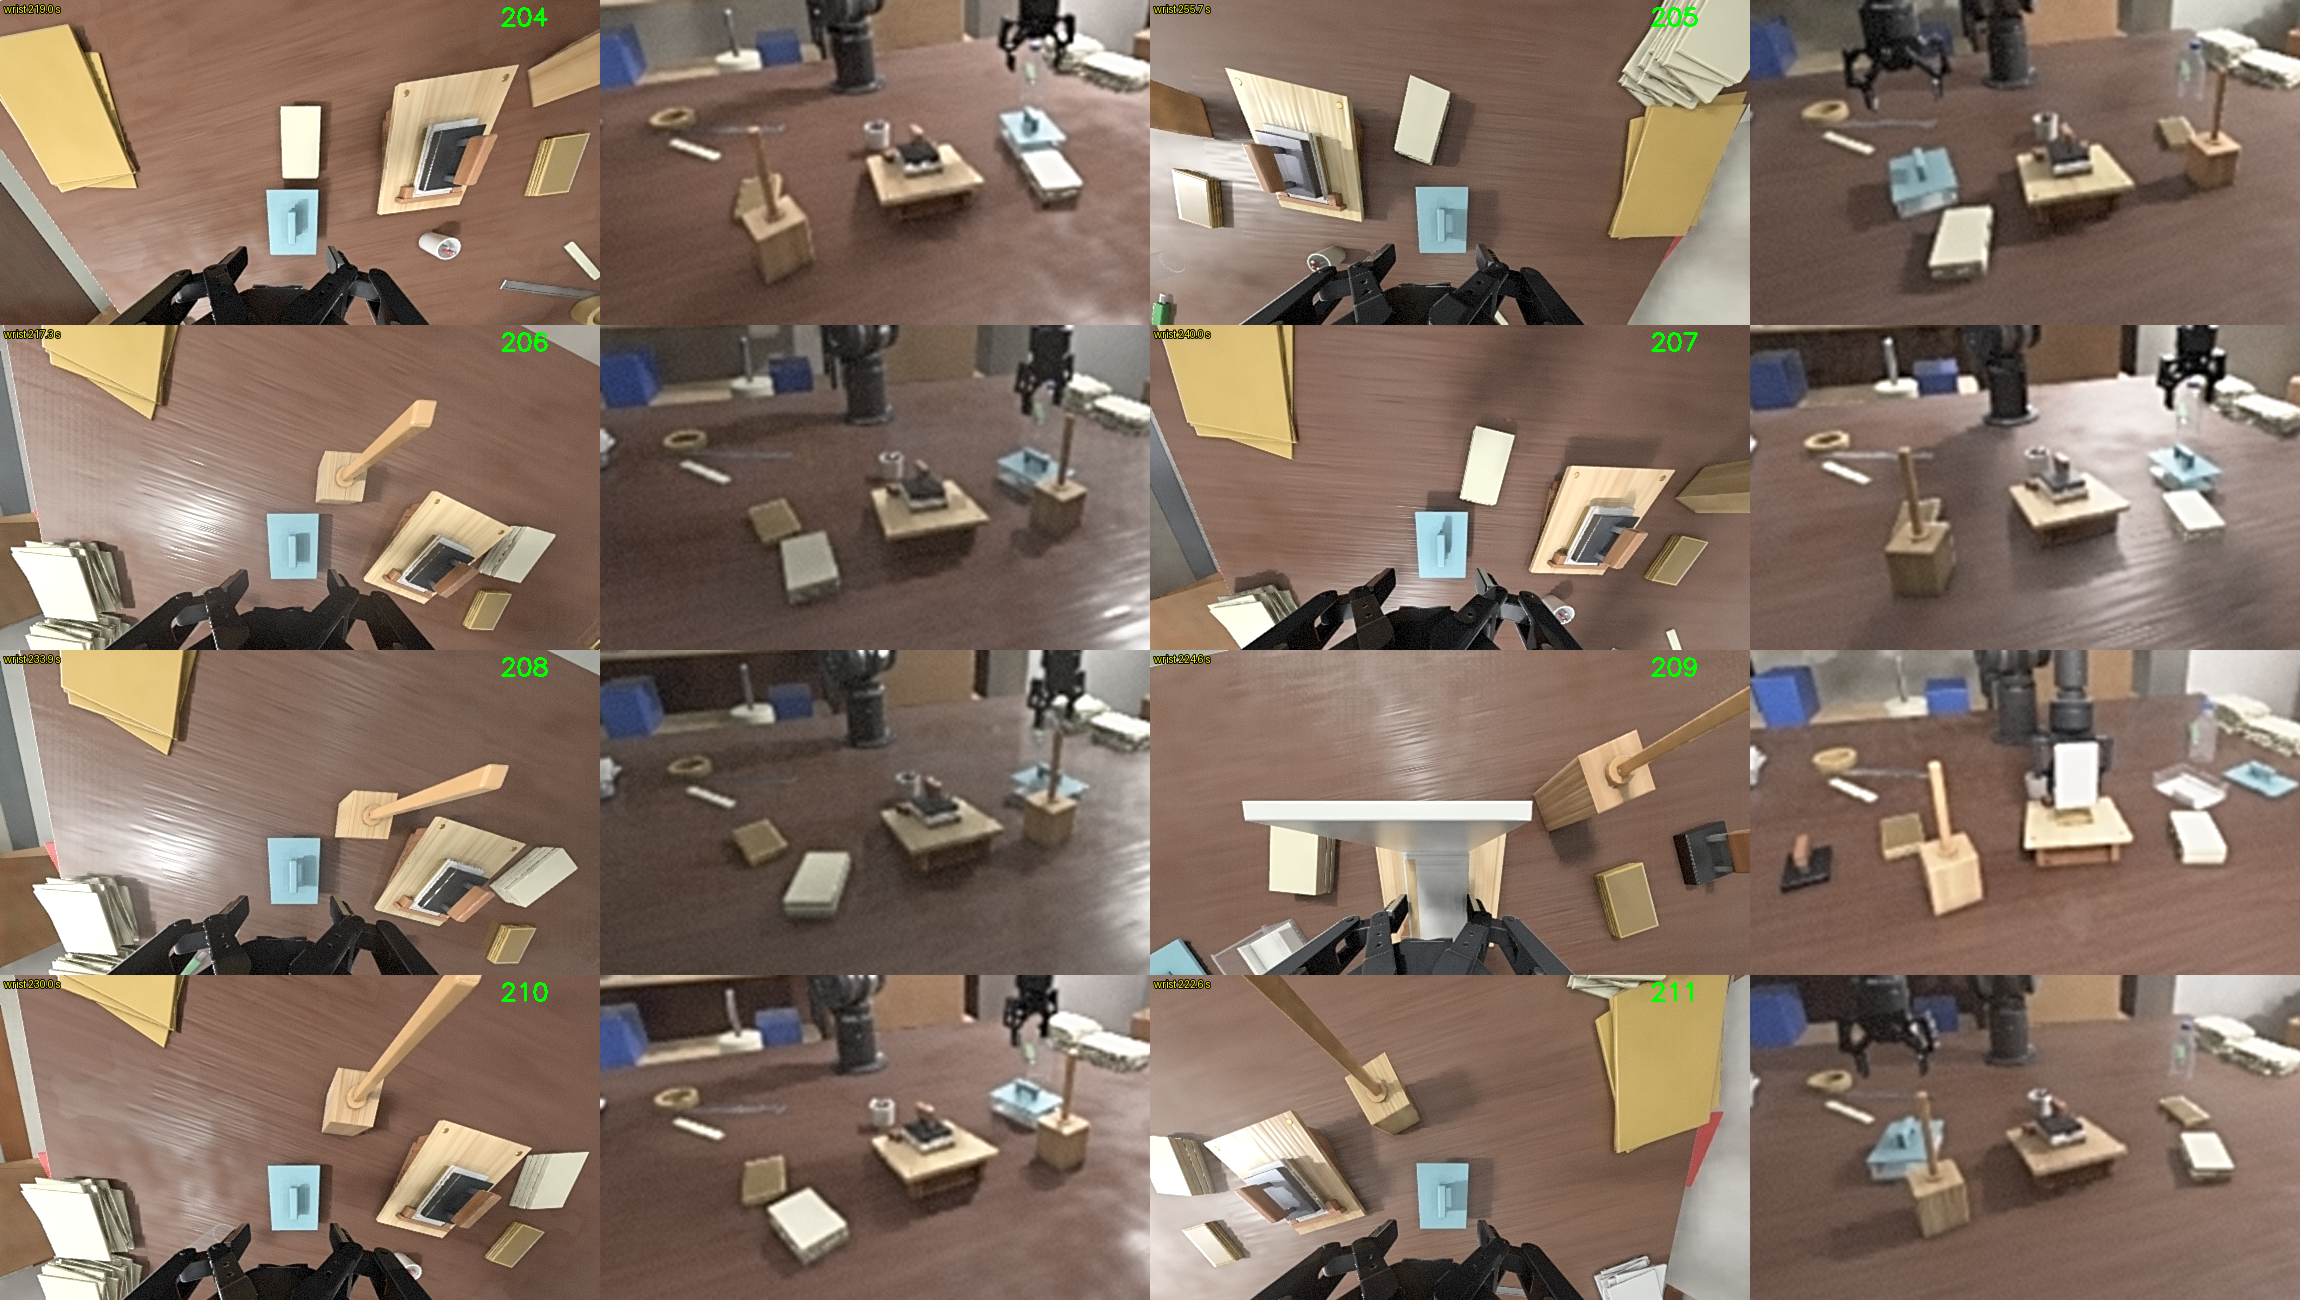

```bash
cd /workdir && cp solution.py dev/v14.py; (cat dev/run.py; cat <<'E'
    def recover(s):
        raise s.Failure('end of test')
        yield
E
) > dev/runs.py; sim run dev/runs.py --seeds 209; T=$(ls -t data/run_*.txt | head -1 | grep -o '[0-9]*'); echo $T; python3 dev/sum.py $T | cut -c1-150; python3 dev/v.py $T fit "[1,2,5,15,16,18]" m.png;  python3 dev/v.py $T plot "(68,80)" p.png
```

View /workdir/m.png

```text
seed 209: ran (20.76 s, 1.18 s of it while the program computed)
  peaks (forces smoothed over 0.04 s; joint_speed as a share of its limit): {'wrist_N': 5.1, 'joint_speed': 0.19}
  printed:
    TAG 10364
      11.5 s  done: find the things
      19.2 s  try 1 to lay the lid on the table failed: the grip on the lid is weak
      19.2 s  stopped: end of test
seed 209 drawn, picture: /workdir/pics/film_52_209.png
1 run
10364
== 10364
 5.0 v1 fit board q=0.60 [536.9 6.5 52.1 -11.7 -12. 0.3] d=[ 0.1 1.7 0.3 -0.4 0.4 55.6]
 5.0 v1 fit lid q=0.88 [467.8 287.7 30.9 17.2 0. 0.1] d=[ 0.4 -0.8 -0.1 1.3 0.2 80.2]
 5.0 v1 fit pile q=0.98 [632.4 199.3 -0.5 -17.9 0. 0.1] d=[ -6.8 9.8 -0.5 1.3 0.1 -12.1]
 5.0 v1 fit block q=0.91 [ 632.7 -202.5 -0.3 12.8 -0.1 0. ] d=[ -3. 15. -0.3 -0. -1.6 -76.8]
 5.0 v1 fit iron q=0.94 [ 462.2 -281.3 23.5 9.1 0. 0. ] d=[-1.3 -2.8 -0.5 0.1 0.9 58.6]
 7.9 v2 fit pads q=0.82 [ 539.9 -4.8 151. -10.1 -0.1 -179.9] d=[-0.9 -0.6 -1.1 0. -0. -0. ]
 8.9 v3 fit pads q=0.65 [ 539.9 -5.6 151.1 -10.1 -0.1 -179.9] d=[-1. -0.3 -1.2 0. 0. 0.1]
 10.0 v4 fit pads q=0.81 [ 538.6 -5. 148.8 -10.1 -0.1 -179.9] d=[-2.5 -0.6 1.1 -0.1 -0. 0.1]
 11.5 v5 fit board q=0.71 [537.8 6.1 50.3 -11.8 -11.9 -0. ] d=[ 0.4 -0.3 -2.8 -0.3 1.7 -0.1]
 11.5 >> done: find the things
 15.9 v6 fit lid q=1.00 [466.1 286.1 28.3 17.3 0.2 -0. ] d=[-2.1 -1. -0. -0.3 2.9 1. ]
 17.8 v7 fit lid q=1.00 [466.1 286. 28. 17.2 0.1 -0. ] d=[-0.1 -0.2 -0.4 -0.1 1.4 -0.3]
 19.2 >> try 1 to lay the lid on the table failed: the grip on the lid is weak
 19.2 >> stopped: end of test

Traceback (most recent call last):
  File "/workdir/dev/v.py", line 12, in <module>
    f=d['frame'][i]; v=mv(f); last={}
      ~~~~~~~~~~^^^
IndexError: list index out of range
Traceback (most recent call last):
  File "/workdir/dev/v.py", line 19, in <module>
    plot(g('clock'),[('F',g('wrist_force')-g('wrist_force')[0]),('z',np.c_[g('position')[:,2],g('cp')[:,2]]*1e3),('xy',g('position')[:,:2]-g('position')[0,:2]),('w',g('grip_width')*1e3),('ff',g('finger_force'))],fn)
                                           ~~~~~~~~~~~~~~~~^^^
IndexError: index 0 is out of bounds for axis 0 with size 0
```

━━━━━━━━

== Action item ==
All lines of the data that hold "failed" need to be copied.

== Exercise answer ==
      19.2 s  try 1 to lay the lid on the table failed: the grip on the lid is weak
 19.2 >> try 1 to lay the lid on the table failed: the grip on the lid is weak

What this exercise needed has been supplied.